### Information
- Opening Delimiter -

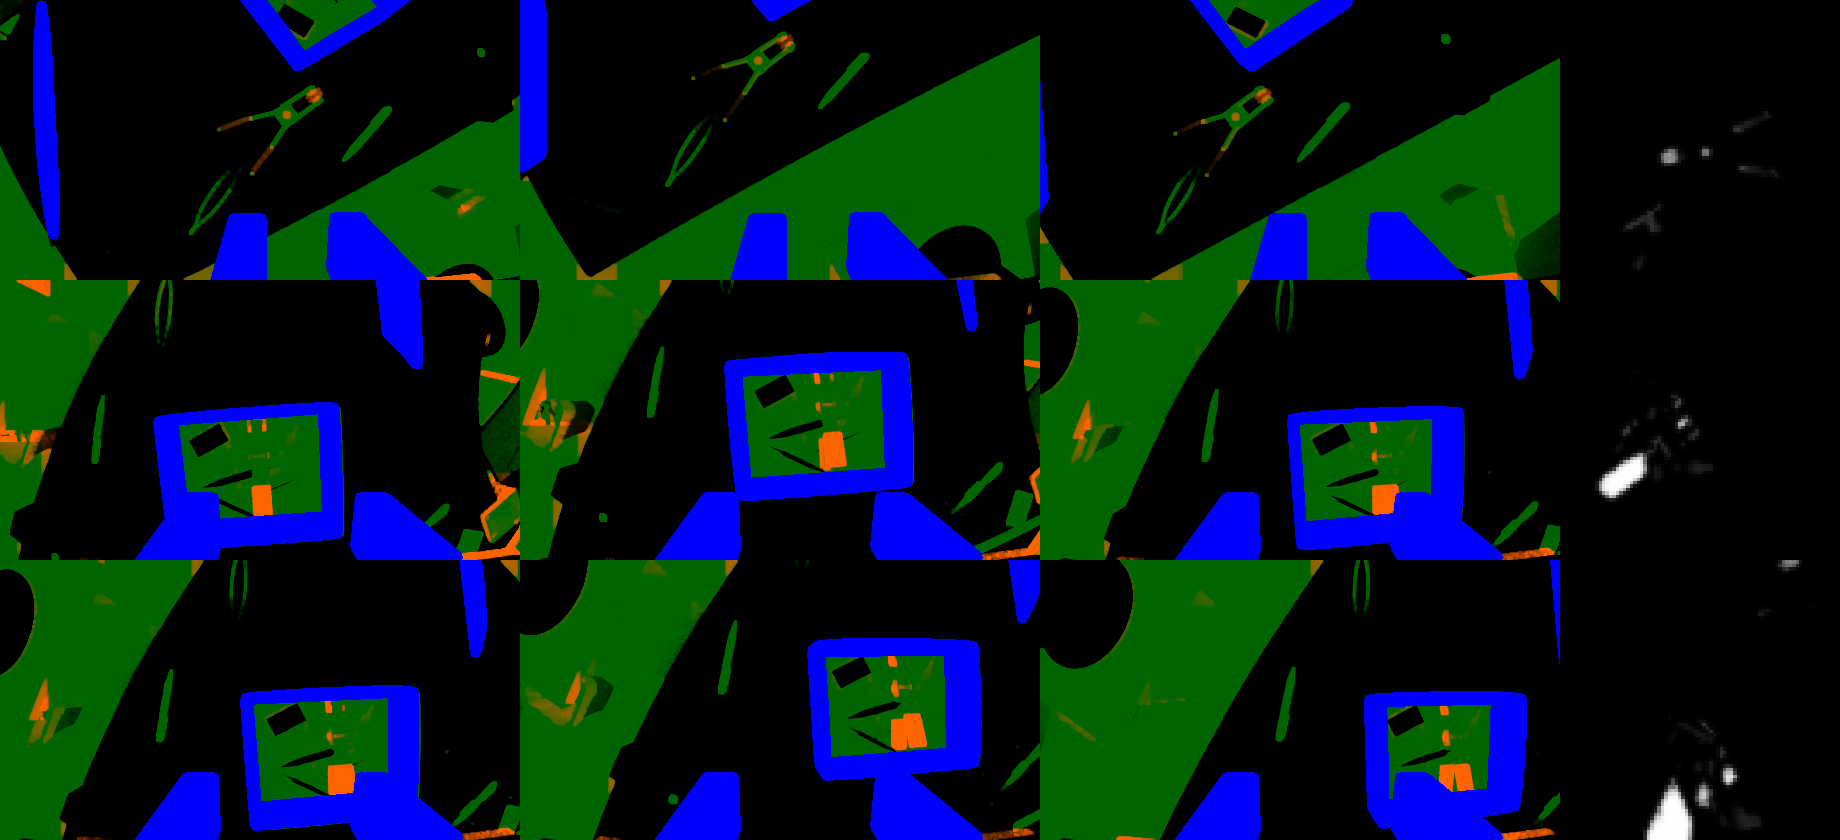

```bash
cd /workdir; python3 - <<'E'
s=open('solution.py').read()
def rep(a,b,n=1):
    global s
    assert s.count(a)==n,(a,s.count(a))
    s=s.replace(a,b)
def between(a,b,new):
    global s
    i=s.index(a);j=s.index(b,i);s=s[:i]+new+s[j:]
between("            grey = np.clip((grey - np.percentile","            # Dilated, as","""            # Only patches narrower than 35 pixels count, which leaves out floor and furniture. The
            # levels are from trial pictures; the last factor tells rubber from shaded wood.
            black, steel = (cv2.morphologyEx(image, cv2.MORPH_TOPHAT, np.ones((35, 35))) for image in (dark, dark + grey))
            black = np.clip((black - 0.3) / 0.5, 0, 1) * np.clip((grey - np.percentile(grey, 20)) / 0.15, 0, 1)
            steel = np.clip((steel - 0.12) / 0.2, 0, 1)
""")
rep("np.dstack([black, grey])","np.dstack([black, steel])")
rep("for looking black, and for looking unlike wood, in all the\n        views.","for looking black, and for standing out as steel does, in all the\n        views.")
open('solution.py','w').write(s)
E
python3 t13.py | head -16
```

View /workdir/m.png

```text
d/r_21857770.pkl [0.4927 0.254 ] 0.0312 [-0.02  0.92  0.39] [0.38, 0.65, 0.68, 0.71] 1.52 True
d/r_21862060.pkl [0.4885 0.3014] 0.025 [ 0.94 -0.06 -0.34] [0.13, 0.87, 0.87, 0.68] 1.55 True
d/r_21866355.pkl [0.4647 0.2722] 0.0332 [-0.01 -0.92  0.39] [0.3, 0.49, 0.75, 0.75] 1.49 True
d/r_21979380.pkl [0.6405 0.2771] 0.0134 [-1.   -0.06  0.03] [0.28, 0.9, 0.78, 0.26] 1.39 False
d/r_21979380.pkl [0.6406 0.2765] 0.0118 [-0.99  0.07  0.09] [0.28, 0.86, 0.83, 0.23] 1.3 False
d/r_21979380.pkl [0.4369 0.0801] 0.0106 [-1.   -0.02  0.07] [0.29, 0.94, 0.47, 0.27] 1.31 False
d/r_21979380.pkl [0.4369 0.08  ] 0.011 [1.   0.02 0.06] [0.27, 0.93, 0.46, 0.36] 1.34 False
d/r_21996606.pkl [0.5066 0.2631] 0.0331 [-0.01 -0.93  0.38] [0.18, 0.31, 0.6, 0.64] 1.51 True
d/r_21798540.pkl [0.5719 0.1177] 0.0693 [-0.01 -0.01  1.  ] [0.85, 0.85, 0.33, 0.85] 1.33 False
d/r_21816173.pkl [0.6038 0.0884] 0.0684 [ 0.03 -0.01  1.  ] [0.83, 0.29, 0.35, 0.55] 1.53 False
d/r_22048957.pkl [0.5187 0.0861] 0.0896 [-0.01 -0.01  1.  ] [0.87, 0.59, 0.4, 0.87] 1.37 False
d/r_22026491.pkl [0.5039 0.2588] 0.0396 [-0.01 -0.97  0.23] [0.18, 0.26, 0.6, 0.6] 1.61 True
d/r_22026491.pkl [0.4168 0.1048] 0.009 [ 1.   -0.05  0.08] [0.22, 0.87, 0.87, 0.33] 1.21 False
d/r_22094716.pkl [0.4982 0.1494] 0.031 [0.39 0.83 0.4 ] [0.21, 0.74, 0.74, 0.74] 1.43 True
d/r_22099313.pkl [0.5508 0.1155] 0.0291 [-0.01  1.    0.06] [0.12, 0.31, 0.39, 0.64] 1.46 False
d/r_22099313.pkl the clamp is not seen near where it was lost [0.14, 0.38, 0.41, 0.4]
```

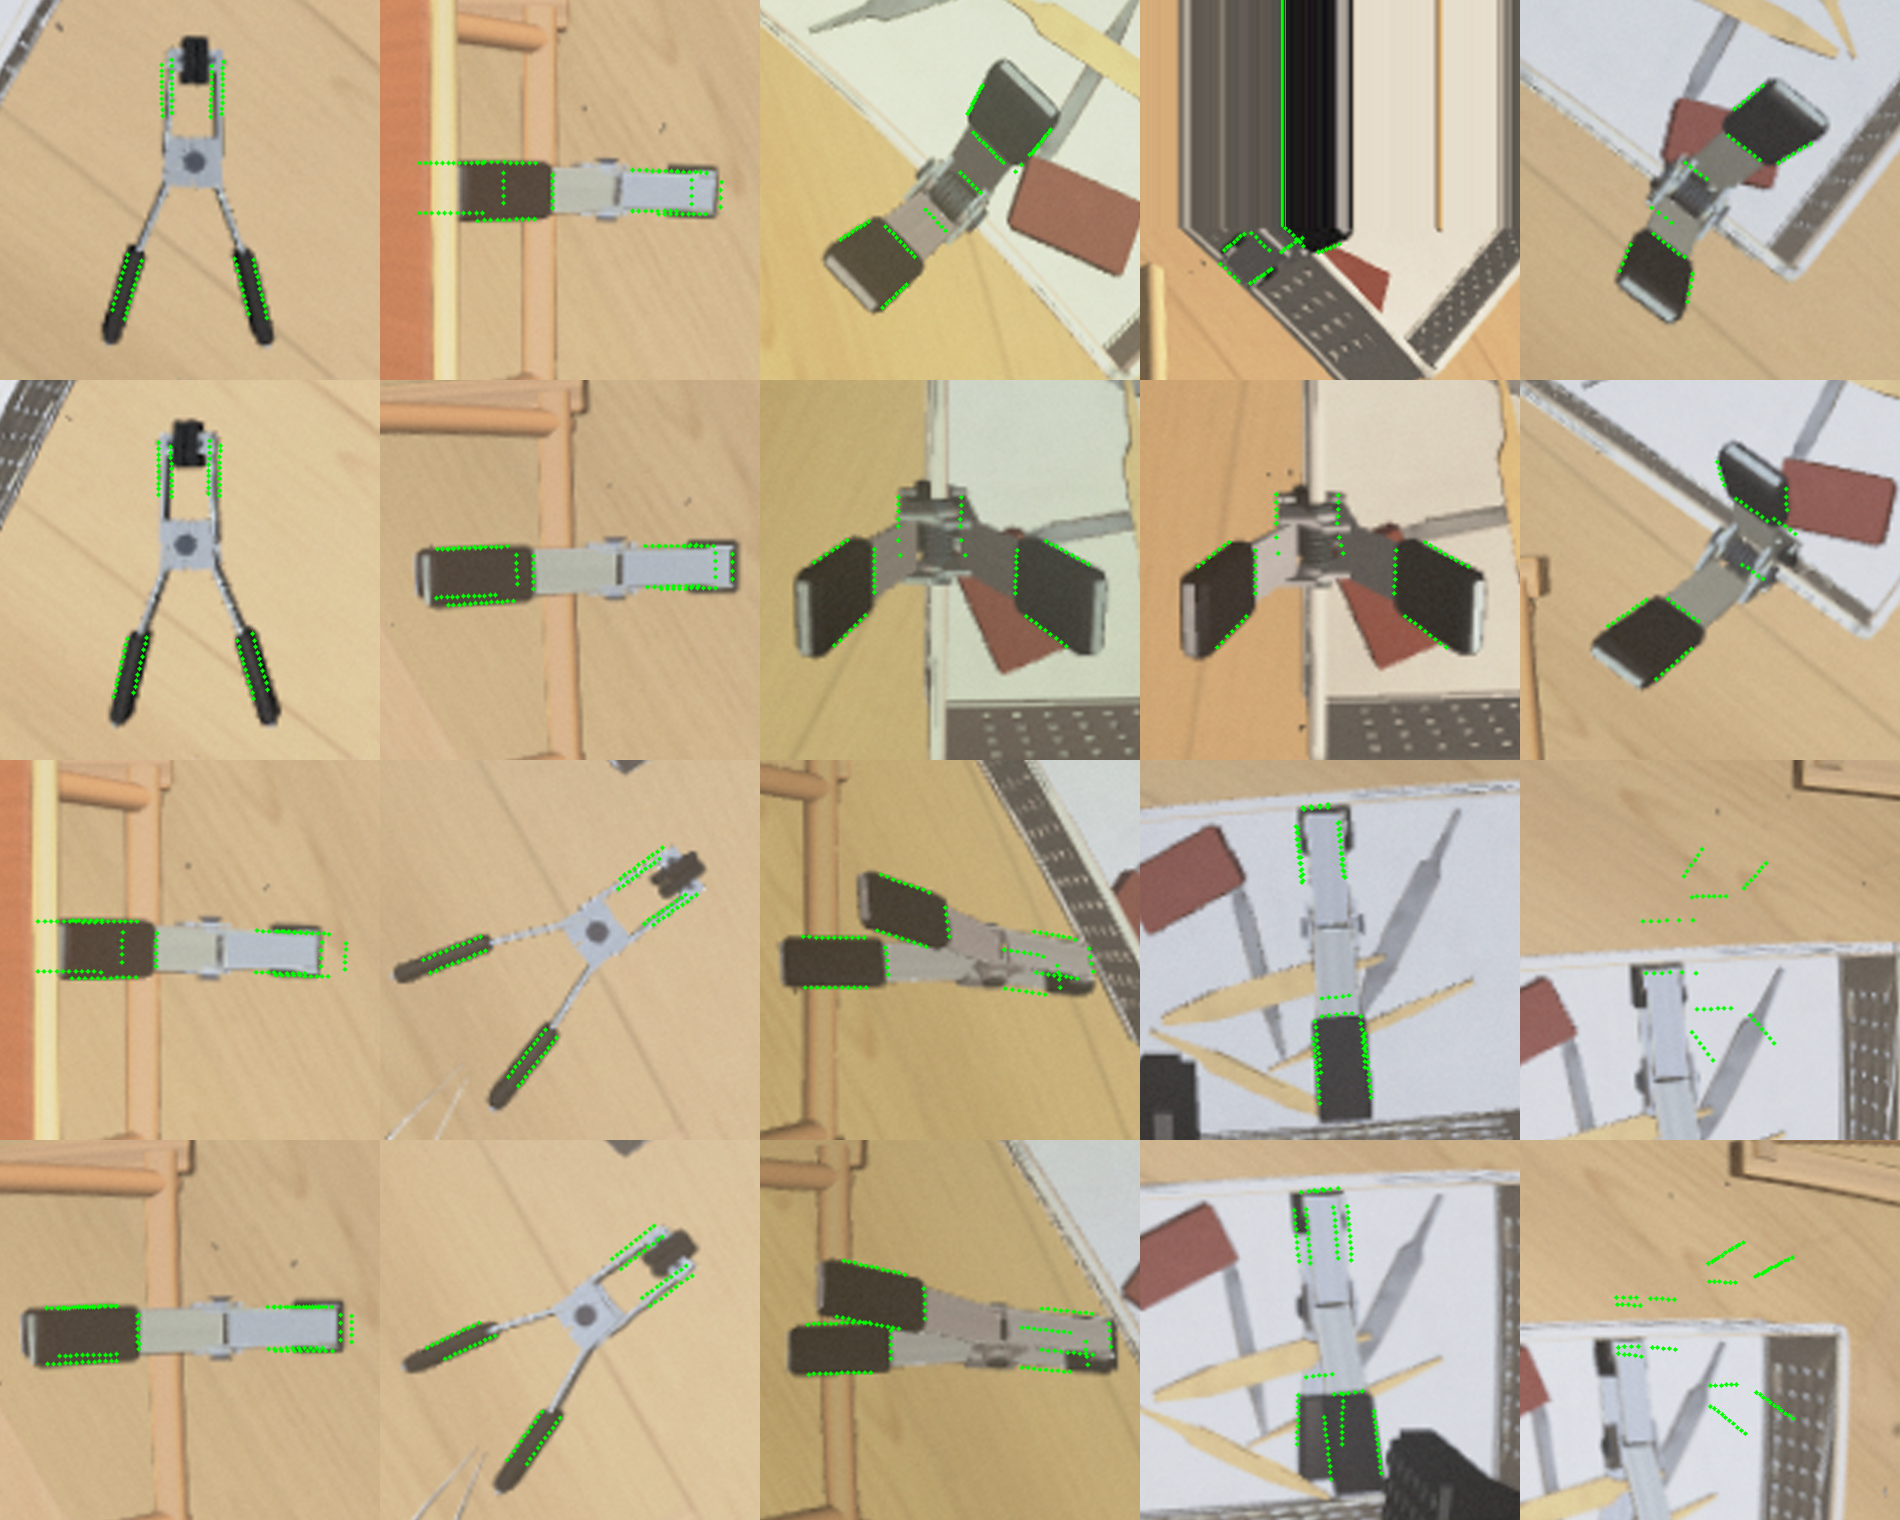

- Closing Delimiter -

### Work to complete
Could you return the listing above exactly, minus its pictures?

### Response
```bash
cd /workdir; python3 - <<'E'
s=open('solution.py').read()
def rep(a,b,n=1):
    global s
    assert s.count(a)==n,(a,s.count(a))
    s=s.replace(a,b)
def between(a,b,new):
    global s
    i=s.index(a);j=s.index(b,i);s=s[:i]+new+s[j:]
between("            grey = np.clip((grey - np.percentile","            # Dilated, as","""            # Only patches narrower than 35 pixels count, which leaves out floor and furniture. The
            # levels are from trial pictures; the last factor tells rubber from shaded wood.
            black, steel = (cv2.morphologyEx(image, cv2.MORPH_TOPHAT, np.ones((35, 35))) for image in (dark, dark + grey))
            black = np.clip((black - 0.3) / 0.5, 0, 1) * np.clip((grey - np.percentile(grey, 20)) / 0.15, 0, 1)
            steel = np.clip((steel - 0.12) / 0.2, 0, 1)
""")
rep("np.dstack([black, grey])","np.dstack([black, steel])")
rep("for looking black, and for looking unlike wood, in all the\n        views.","for looking black, and for standing out as steel does, in all the\n        views.")
open('solution.py','w').write(s)
E
python3 t13.py | head -16
```

View /workdir/m.png

```text
d/r_21857770.pkl [0.4927 0.254 ] 0.0312 [-0.02  0.92  0.39] [0.38, 0.65, 0.68, 0.71] 1.52 True
d/r_21862060.pkl [0.4885 0.3014] 0.025 [ 0.94 -0.06 -0.34] [0.13, 0.87, 0.87, 0.68] 1.55 True
d/r_21866355.pkl [0.4647 0.2722] 0.0332 [-0.01 -0.92  0.39] [0.3, 0.49, 0.75, 0.75] 1.49 True
d/r_21979380.pkl [0.6405 0.2771] 0.0134 [-1.   -0.06  0.03] [0.28, 0.9, 0.78, 0.26] 1.39 False
d/r_21979380.pkl [0.6406 0.2765] 0.0118 [-0.99  0.07  0.09] [0.28, 0.86, 0.83, 0.23] 1.3 False
d/r_21979380.pkl [0.4369 0.0801] 0.0106 [-1.   -0.02  0.07] [0.29, 0.94, 0.47, 0.27] 1.31 False
d/r_21979380.pkl [0.4369 0.08  ] 0.011 [1.   0.02 0.06] [0.27, 0.93, 0.46, 0.36] 1.34 False
d/r_21996606.pkl [0.5066 0.2631] 0.0331 [-0.01 -0.93  0.38] [0.18, 0.31, 0.6, 0.64] 1.51 True
d/r_21798540.pkl [0.5719 0.1177] 0.0693 [-0.01 -0.01  1.  ] [0.85, 0.85, 0.33, 0.85] 1.33 False
d/r_21816173.pkl [0.6038 0.0884] 0.0684 [ 0.03 -0.01  1.  ] [0.83, 0.29, 0.35, 0.55] 1.53 False
d/r_22048957.pkl [0.5187 0.0861] 0.0896 [-0.01 -0.01  1.  ] [0.87, 0.59, 0.4, 0.87] 1.37 False
d/r_22026491.pkl [0.5039 0.2588] 0.0396 [-0.01 -0.97  0.23] [0.18, 0.26, 0.6, 0.6] 1.61 True
d/r_22026491.pkl [0.4168 0.1048] 0.009 [ 1.   -0.05  0.08] [0.22, 0.87, 0.87, 0.33] 1.21 False
d/r_22094716.pkl [0.4982 0.1494] 0.031 [0.39 0.83 0.4 ] [0.21, 0.74, 0.74, 0.74] 1.43 True
d/r_22099313.pkl [0.5508 0.1155] 0.0291 [-0.01  1.    0.06] [0.12, 0.31, 0.39, 0.64] 1.46 False
d/r_22099313.pkl the clamp is not seen near where it was lost [0.14, 0.38, 0.41, 0.4]
```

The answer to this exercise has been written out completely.